Again, the book will be released next week.
Another point Boudreaux makes is that in a specialized economy, our production activities are much narrower than our consumption activities. This makes rent-seeking more prevalent on the production side.
This point is easily missed. For example, Stephen G. Cecchetti and Kermit L. Schoenholtz write about the mortgage interest deduction as if its political strength comes entirely from home owners. (Pointer from Mark Thoma.) In fact, I would argue that it is the NAR, NAHB, and the MBA that make it inviolable.
We know that food stamps are popular with the farm lobby. And perhaps Medicaid does not benefit recipients as much as it does providers of medical services.
One wonders for how many government programs one could make similar claims.
If the null hypothesis in education is correct, then the vast majority of the whole public education system is essentially a giant rent-seeking enterprise that mainly benefits school employees and administrators, with a incidental benefit of 40 hours of subsidized day-care for parents.
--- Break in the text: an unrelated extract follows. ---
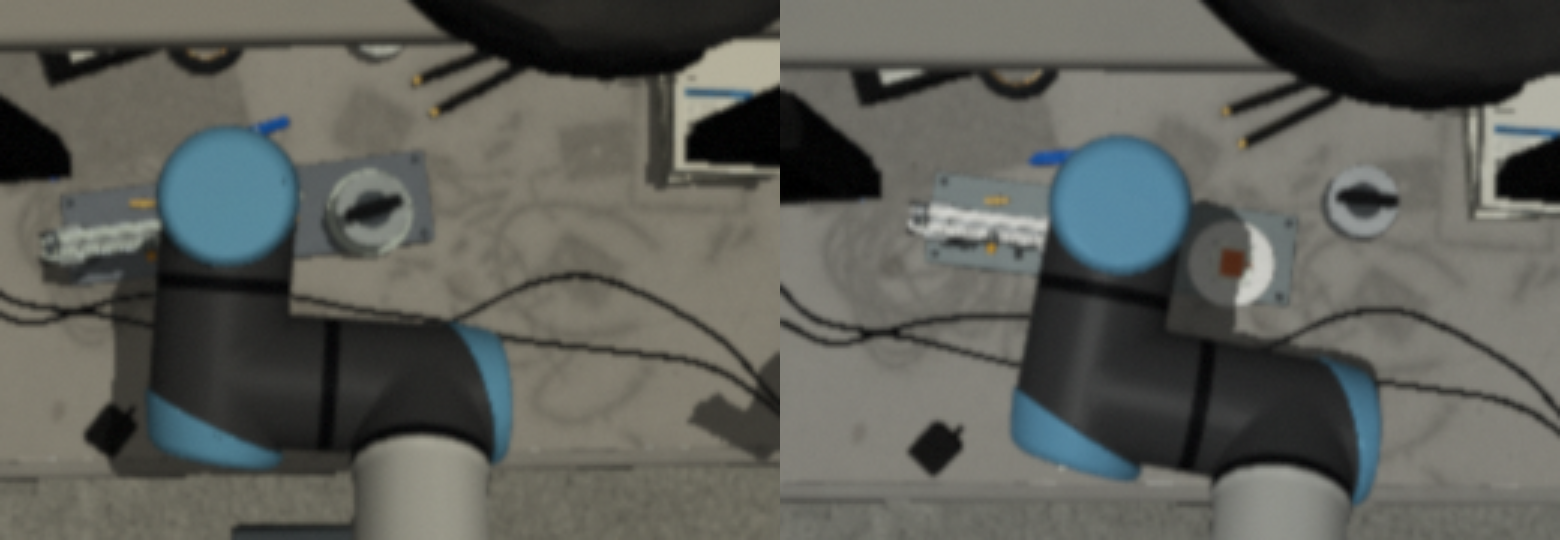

Whatever the kids get out of their +10,000 hours of education time, it isn’t showing up as a premium in their lifetime economic outcomes when one corrects for cognitive potential and productivity-enhancing personalty traits.
That’s not “subsidized day-care.” That’s virtually zero marginal cost day care. It is by no means an incidental benefit.
What these things have in common, (food, medical services, education, etc.) is that they are ostensibly universal needs, and thus “shouldn’t” be denied the poor. So, they have narrow supply while also being on the narrow side of the demand options. So I would guess some pretty basic voter theory would suggest the current situation.
So, perhaps the most promising (though not very promising) strategy is to undermine the idea that these products and services are universal, monolithic commodities.